Supreme Court of California,Department Two
Sep 24, 1912
163 Cal. 778 (Cal. 1912)


L.A. No. 3121.

September 24, 1912.

APPEAL from an order of the Superior Court of Los Angeles County granting letters testamentary. James C. Rives, Judge.

The facts are stated in the opinion of the court.

H.M. Barstow, and C.W. Cross, for Appellant.

Edwin A. Meserve, and Paul H. McPherrin, for Respondents.

John Cross and Laura L. Cross, his wife, had been married for forty-five years. They were childless and owned property of considerable value. In May, 1898, they executed their joint and mutual wills. By paragraph I of those wills it was provided:

"In the event of the death of either one of the testators herein, if the survivor shall continue living for the period of thirty days thereafter, then and in that event the following terms of this instrument shall prevail, that is to say:

"1. The whole estate of the deceased testator and of the community shall pass to the surviving husband or wife; and for that purpose and in that event above described, each testator herein does hereby give, bequeath and devise to the other so surviving, all of said property and estate.

"2. That said surviving husband or wife is hereby appointed executor or executrix of this will as the will of the testator first dying as aforesaid, to serve without bonds, such executor or executrix to have full power to sell and convey and to manage said estate and all property thereof, without any order of court thereafter."

By paragraph II it was provided:

"In the event that the deaths of the testators herein shall occur so that the one shall not survive the other for the full period of thirty days, then and in that event, and not otherwise, the following dispositions of this will shall have force and effect; and then and in that event, and not otherwise, we give, bequeath, and devise the said property and estate as follows; that is to say:"

Specific legacies were then made to named legatees. It was declared that the value of their property was estimated at fifty thousand dollars; and provision was made for the ratable increase or decrease of these legacies in the event that the estate should prove to be of greater or less value than was estimated.
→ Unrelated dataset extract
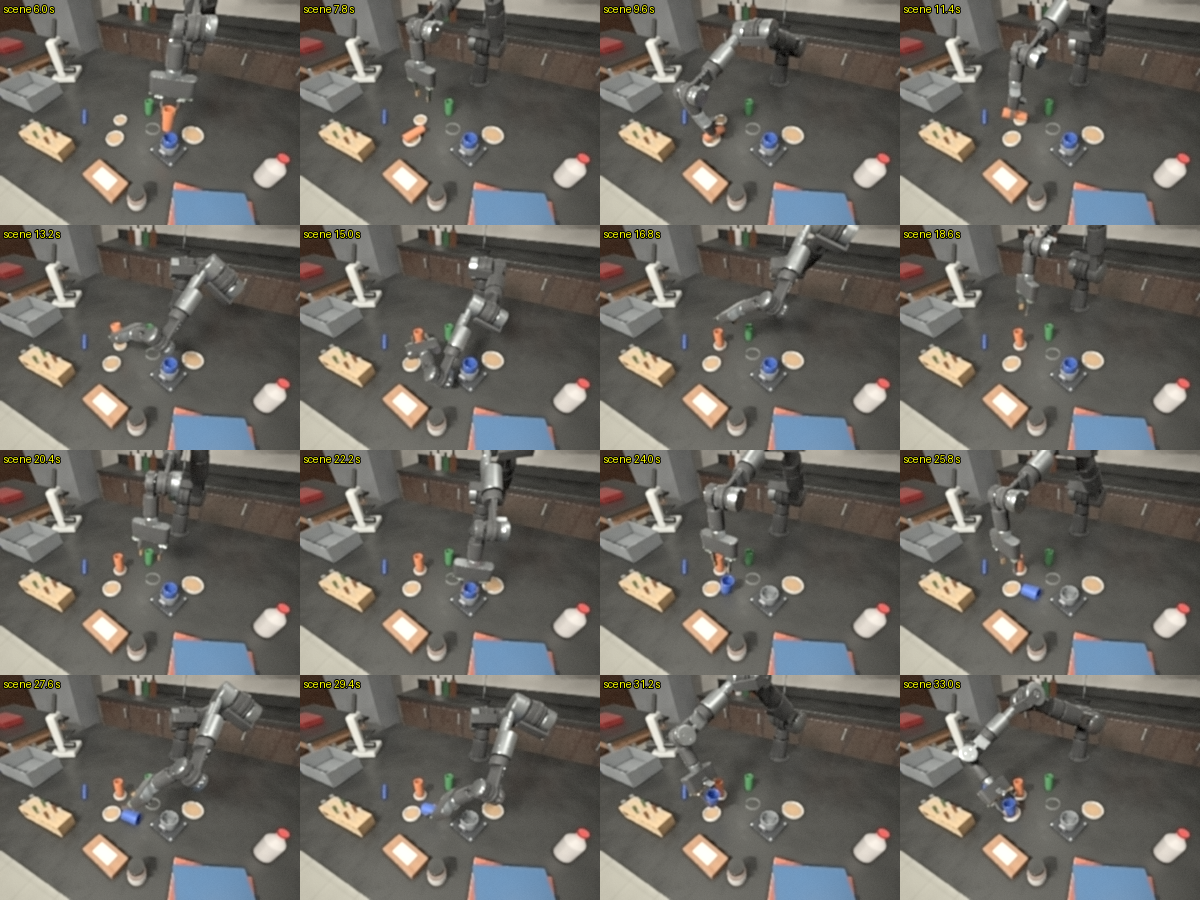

It was further provided:

"7: In the like event first described in this division II of this will, the said Albert P. Cross and Charles R. Diver (they having formerly been named as legatees) are hereby appointed as executors of this will."

Subsequently, in March, 1909, John and Laura L. Cross, in like manner, executed a joint and mutual codicil to their last will, which codicil increased legacies given by the original will to certain legatees, revoked another legacy because of the legatee's death, and provided in paragraph 6 as follows:

"Albert P. Cross and Charles R. Diver mentioned in the original will, and J.E. Loomis of Los Angeles, California, are hereby appointed executors of the original will and of this codicil, and power is given to any two of them to act at any time, and the act of any two to have the same force and effect as if all three had acted."

John Cross died and Laura, his wife, surviving him for more than thirty days, made application for the probate of the will and codicil, and for issuance to herself as executrix of letters testamentary. Opposition was made by Albert P. Cross, Charles R. Diver, and J.E. Loomis, with a petition that letters testamentary be issued to them as executors. The court admitted the will and its codicil to probate and granted letters testamentary to Cross, Loomis, and Diver. From the order issuing letters testamentary the widow appeals.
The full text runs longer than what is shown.